Merger control seeks to scrutinise concentrations of competitive power by requiring certain transactions to be notified to national or supranational competition authorities before they are carried out. If a transaction needs to be notified, the relevant competition authority performs a substantive review of the concentration, during which the parties are typically barred from closing the transaction until the authority has given it the green light.
At present, all EU Member States except Luxembourg have national merger control regimes.
With the launch in January 2022 of a public consultation procedure on creating a national merger control regime, the government signalled its desire to draw level with other EU Member States and introduce merger control in Luxembourg. One key finding reflected in the Report is that such an initiative gleaned broad support from respondents.
The public consultation aimed to gather key stakeholders’ views on what features a potential future national merger control regime should have. The respondents included companies, associations, consumer protection representatives as well as legal and business advisors. The Ministry and the Competition Council also exchanged views with the EU Commission and national authorities of neighbouring and other EU Member States.
Alignment with existing merger control systems while accounting for Luxembourg specifics
The Report underlines on page 36 that, as the last EU Member State to adopt [a merger control regime], it would, in fact, be logical for Luxembourg to take broad inspiration from pre-existing rules and concepts used by both the EU Commission and other national competition authorities – for example, with respect to defining what constitutes a “concentration”, or to procedural aspects like splitting investigations into two phases or offering a simplified procedure. By the same token, it should be the national competition authority, the Luxembourg Competition Council, that is charged with reviewing concentrations within determinable and appropriately short periods.
The Ministry’s Report also stresses that, as the public consultation made clear, a new merger control regime should not be detrimental to Luxembourg’s financial sector (e.g. it should not impose an obligation to notify authorities of operations involving investment vehicles with no targets in Luxembourg), and should take due account of particularities of the country. The Report underlines that country-specific factors may have an impact on:
- whether the notification system should be mandatory, voluntary or hybrid
- the turnover thresholds on Luxembourg markets that will trigger notification
- whether a political veto over merger control decisions should be provided for.
The Report states that these questions will be examined in more detail during the next consultation and deliberation stages leading up to a first draft bill.

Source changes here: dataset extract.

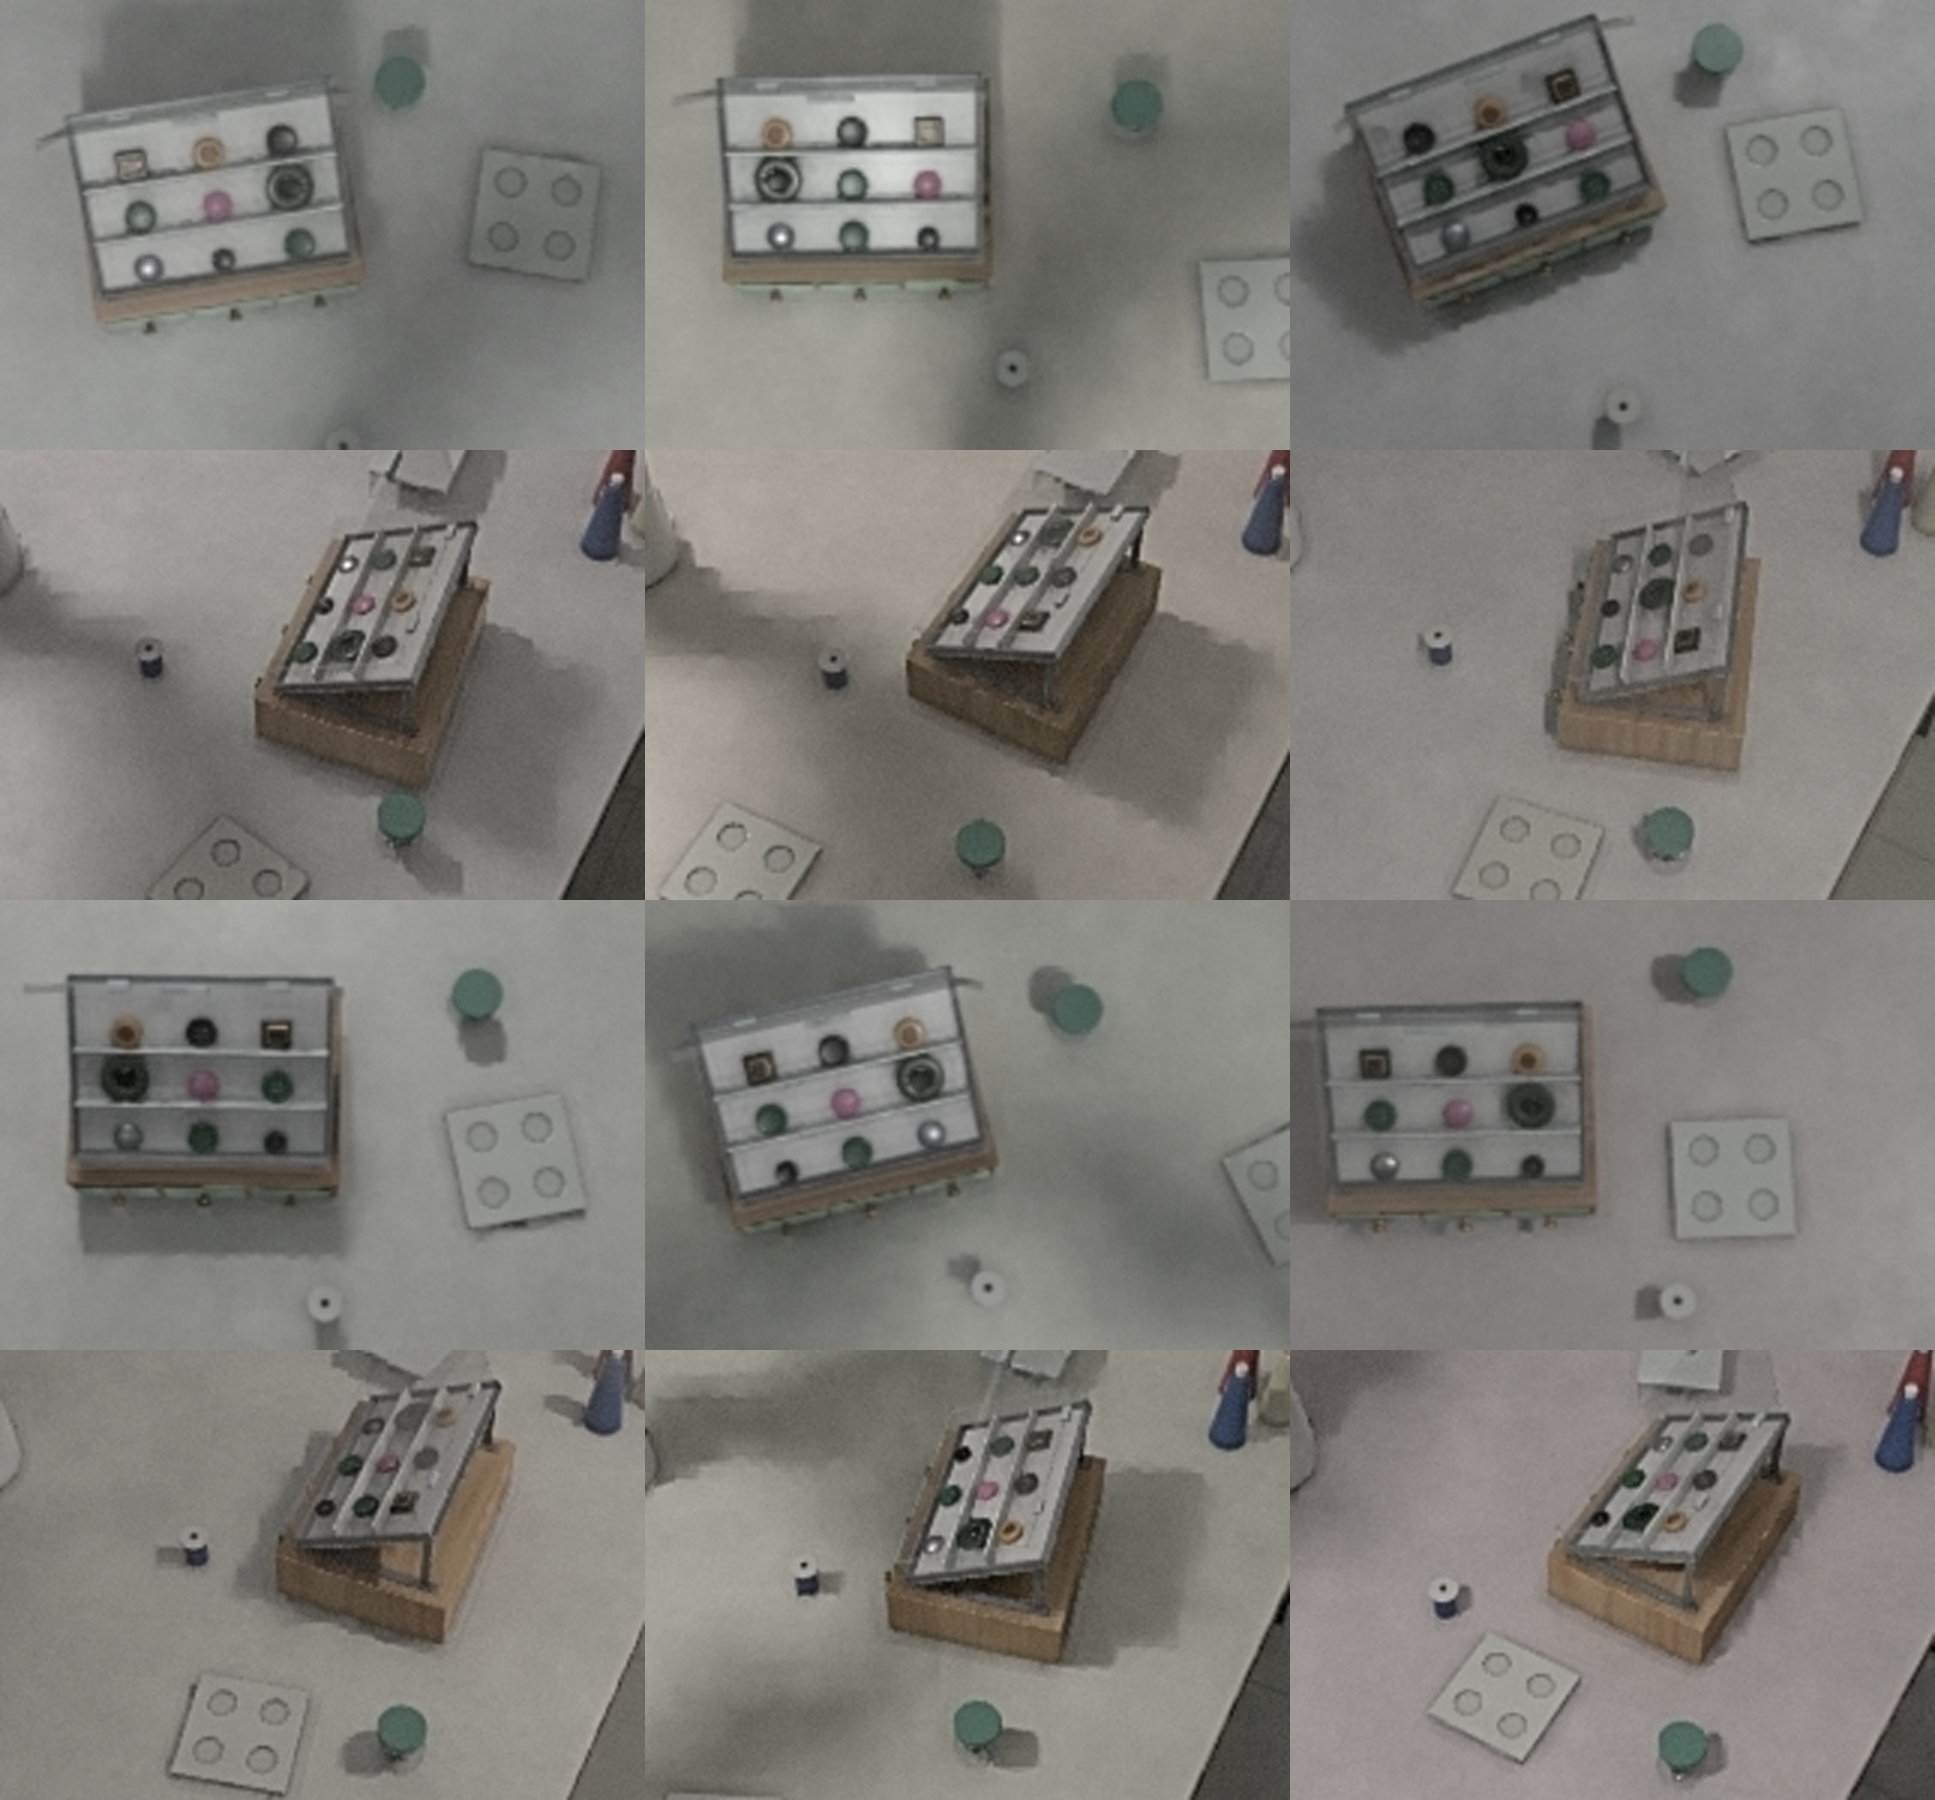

Majority support for a mandatory regime with domestic turnover thresholds
The Report states that the vast majority of stakeholders (88%) are in favour of a mandatory system or one with mandatory components. Other stakeholders expressed a preference for a voluntary, more flexible system, especially in the years following implementation of the new regime. The Ministry explains in the Report that if a mandatory system were chosen, there would have to be a standstill obligation preventing companies from implementing transactions until the authorities gave clearance.
60% of the respondents argued that the notification thresholds should be placed on turnover, potentially mirroring the French and Belgian approach with both aggregate and individual domestic turnover thresholds applied to at least two undertakings. Only few stakeholders were in favour of market share thresholds, and the Ministry indicated that market share data is often not readily available.
The Ministry also warns on page 5 that (as a general rule) notification thresholds would need to be constantly reviewed, as the objective should be to avoid creating excessive administrative burden, both for companies and for the national authority, while also allowing the latter to review potentially problematic operations.
The Ministry specifies that it is essential for the thresholds to reflect a connecting link to Luxembourg, stemming from the Luxembourg-located activity of at least two parties involved in the transaction and/or of the target for acquisition.
Finally, many stakeholders and the Ministry underline the importance of allocating sufficient resources to the Luxembourg Competition Authority to enable the efficient and timely review of notifications.
According to the Ministry, the Report marks the start of the drafting stage for a future merger control law, which will be discussed and adapted in the coming months in close cooperation with the Competition Council. A first draft will be laid before Parliament in spring 2023, following which the bill will be debated and the Council of State – as well as other relevant committees and chambers – will have an opportunity to provide feedback. While the duration of the legislative process is difficult to predict, it is unlikely that a law will be passed before the end of 2023.